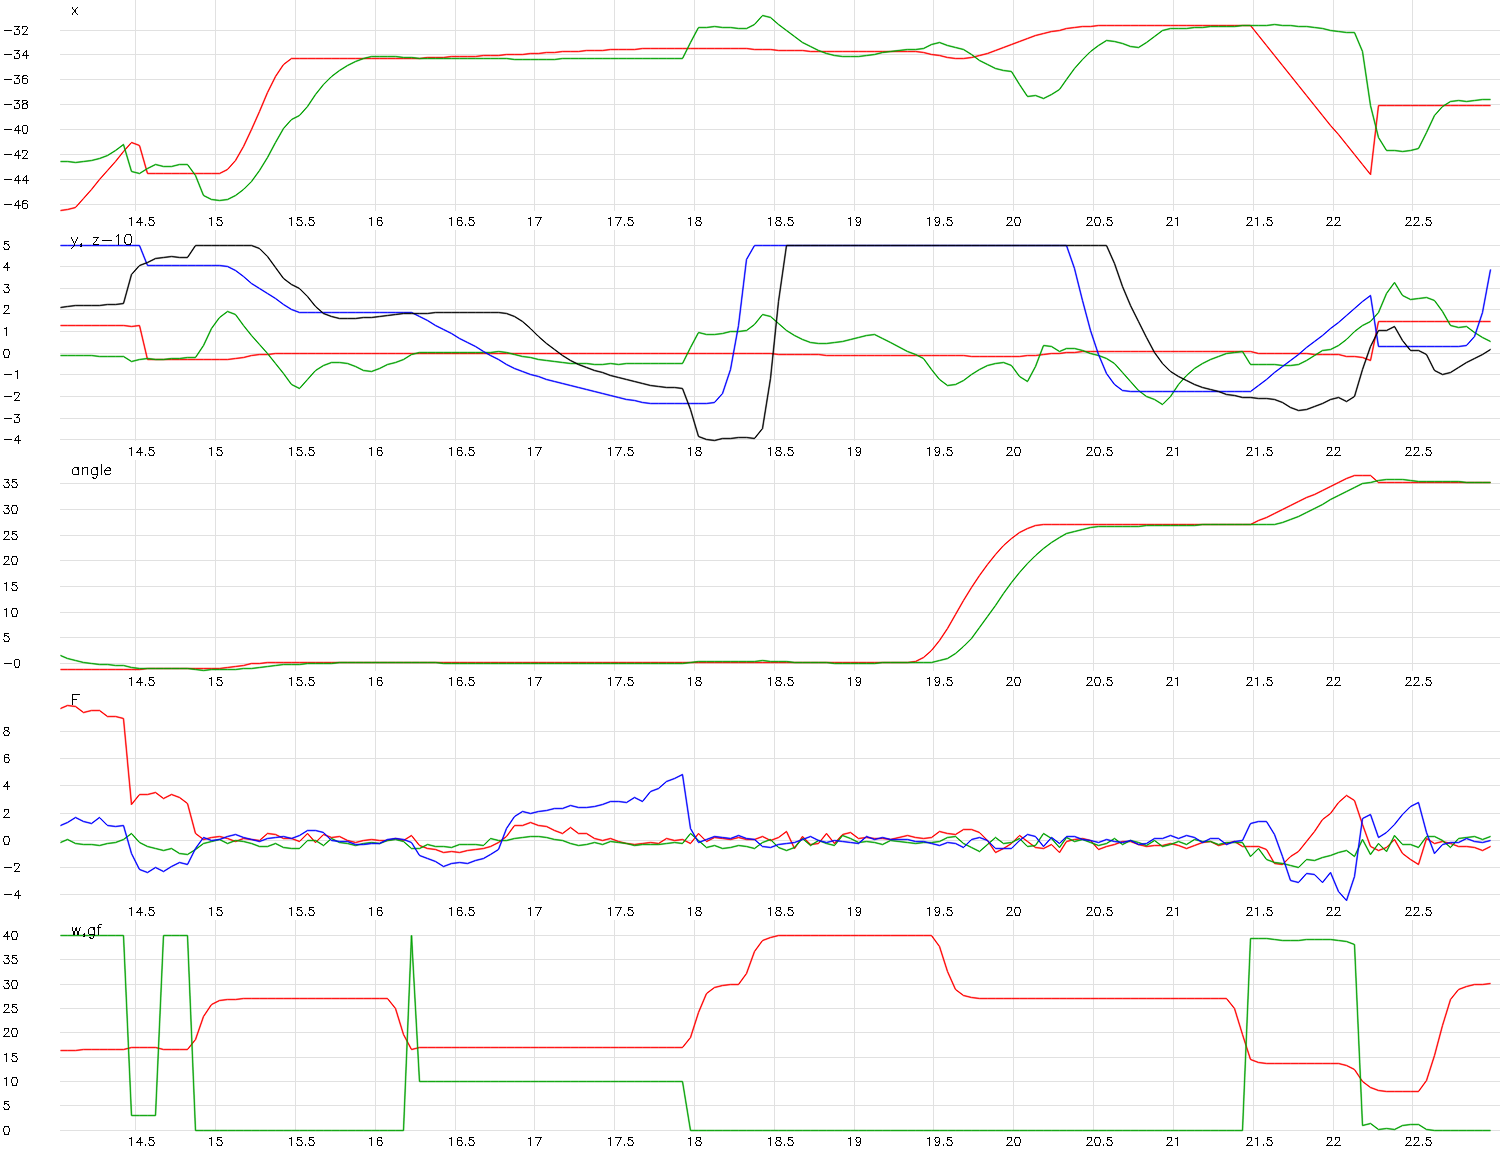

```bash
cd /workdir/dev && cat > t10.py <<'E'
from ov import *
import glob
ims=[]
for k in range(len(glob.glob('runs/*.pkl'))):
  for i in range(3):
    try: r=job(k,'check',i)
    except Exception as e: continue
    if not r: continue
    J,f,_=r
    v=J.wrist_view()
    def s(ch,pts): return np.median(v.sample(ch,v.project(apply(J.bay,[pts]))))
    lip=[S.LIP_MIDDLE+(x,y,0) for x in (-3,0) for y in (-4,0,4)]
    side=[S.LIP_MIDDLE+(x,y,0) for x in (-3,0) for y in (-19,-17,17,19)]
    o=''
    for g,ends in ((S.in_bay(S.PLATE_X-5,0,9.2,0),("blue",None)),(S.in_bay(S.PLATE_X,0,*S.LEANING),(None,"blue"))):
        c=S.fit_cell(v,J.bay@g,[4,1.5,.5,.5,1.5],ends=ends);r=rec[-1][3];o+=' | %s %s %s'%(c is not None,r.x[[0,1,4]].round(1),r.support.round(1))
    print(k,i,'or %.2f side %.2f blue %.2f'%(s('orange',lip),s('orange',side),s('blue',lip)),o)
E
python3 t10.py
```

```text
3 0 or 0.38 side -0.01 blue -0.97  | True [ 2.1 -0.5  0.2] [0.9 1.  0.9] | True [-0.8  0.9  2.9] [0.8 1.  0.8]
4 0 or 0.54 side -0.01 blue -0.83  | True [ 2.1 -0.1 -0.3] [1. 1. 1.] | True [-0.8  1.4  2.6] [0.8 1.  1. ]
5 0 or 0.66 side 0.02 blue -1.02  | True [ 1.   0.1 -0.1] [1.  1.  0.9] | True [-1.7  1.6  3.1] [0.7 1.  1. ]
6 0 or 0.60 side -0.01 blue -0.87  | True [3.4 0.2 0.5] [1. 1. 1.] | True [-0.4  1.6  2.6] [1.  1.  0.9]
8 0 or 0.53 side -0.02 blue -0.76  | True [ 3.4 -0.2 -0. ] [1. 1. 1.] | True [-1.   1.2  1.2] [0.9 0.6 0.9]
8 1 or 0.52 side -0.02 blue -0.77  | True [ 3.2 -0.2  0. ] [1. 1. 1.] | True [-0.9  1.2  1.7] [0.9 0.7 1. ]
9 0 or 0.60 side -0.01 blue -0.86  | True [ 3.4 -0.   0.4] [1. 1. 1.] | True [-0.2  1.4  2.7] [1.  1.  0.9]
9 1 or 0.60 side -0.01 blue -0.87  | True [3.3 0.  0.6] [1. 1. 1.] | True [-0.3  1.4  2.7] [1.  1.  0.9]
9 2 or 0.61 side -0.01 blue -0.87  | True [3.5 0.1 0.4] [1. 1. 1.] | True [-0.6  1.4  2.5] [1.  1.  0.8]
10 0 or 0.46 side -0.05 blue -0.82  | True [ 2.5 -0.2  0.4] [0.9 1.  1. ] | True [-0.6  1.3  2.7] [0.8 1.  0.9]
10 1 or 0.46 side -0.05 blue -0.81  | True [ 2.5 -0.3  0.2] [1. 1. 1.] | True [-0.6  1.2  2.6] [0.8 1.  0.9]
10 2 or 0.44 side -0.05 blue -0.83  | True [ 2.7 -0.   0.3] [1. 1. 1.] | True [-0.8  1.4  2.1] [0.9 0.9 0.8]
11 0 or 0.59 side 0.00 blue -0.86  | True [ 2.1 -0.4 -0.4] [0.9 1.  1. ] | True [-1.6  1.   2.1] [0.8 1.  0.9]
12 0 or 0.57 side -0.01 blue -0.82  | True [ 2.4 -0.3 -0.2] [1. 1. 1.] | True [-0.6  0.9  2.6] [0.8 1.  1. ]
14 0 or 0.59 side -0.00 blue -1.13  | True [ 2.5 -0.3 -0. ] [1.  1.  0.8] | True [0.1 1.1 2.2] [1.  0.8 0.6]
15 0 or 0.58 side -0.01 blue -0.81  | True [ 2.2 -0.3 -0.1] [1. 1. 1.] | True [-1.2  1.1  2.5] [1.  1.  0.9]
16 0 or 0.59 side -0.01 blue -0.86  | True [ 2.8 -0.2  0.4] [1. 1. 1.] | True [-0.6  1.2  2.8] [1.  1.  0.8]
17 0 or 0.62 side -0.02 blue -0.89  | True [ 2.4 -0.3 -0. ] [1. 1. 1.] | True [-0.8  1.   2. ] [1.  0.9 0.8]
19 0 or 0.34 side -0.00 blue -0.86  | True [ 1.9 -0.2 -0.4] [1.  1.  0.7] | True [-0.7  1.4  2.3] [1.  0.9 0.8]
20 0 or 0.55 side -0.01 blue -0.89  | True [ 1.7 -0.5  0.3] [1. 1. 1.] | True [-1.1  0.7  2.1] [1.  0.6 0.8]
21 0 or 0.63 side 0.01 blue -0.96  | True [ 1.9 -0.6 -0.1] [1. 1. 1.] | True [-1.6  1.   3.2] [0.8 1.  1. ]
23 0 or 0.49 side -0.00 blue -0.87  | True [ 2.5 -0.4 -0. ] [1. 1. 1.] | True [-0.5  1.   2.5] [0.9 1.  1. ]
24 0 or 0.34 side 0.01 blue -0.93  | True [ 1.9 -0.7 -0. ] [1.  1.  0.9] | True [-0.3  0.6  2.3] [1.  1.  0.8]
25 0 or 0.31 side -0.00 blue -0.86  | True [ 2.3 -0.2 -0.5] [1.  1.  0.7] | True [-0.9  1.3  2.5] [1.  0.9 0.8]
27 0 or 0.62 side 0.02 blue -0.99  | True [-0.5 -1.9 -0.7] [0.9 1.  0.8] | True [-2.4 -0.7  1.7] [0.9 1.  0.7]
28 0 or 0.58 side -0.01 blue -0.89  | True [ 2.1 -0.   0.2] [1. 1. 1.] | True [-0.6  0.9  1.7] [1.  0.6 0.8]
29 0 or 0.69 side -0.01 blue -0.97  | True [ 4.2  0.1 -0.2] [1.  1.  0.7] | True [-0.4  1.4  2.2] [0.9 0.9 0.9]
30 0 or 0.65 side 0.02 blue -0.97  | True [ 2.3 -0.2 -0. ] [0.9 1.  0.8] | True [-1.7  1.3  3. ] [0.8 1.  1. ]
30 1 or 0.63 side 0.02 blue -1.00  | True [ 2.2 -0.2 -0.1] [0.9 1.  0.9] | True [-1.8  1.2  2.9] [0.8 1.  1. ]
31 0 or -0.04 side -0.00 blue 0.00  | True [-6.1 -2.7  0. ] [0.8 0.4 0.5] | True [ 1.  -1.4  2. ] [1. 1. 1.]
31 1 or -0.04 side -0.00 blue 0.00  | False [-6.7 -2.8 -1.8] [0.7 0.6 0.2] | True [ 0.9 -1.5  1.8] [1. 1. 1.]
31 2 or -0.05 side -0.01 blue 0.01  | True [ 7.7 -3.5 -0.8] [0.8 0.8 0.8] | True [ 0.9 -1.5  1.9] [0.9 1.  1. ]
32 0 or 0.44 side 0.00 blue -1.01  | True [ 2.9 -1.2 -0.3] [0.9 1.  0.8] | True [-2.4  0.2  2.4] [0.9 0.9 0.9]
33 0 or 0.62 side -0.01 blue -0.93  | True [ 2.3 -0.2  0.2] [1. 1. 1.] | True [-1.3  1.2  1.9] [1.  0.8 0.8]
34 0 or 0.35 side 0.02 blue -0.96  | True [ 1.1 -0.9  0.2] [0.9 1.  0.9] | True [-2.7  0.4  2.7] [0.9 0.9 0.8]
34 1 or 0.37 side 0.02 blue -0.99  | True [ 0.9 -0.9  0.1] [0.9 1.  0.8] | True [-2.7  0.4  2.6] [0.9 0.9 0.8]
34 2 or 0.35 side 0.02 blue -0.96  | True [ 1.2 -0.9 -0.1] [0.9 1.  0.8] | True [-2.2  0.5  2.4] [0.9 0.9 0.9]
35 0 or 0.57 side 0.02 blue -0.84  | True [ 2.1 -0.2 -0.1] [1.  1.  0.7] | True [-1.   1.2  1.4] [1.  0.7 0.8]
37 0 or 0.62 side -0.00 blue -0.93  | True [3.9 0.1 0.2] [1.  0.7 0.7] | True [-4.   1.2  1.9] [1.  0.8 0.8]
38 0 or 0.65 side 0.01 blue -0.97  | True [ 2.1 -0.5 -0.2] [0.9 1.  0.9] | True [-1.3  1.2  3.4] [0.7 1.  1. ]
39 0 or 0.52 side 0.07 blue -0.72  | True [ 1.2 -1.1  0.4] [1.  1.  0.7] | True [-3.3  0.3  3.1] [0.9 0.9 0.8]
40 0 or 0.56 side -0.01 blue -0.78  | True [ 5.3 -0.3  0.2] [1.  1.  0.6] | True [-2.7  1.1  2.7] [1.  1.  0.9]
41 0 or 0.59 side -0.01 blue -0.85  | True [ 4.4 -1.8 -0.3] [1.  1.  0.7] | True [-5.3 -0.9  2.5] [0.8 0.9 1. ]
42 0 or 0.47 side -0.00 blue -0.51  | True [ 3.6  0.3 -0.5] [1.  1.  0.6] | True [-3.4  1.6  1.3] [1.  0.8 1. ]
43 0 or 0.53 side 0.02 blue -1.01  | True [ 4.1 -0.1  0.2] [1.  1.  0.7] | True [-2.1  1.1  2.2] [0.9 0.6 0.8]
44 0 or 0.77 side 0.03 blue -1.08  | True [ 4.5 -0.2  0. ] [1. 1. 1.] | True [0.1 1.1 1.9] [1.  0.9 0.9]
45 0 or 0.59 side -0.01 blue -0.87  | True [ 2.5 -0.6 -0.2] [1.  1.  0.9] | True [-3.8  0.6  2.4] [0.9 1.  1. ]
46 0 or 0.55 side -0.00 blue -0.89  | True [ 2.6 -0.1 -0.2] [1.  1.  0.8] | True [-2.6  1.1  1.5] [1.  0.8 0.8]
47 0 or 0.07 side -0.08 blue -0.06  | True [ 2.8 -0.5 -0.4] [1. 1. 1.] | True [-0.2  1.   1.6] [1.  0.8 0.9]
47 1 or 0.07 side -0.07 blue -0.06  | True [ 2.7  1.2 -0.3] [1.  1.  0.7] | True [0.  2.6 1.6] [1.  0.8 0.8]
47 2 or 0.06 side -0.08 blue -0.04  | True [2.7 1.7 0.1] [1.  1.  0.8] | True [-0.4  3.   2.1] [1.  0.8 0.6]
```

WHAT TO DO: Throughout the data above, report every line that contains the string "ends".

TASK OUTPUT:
    for g,ends in ((S.in_bay(S.PLATE_X-5,0,9.2,0),("blue",None)),(S.in_bay(S.PLATE_X,0,*S.LEANING),(None,"blue"))):
        c=S.fit_cell(v,J.bay@g,[4,1.5,.5,.5,1.5],ends=ends);r=rec[-1][3];o+=' | %s %s %s'%(c is not None,r.x[[0,1,4]].round(1),r.support.round(1))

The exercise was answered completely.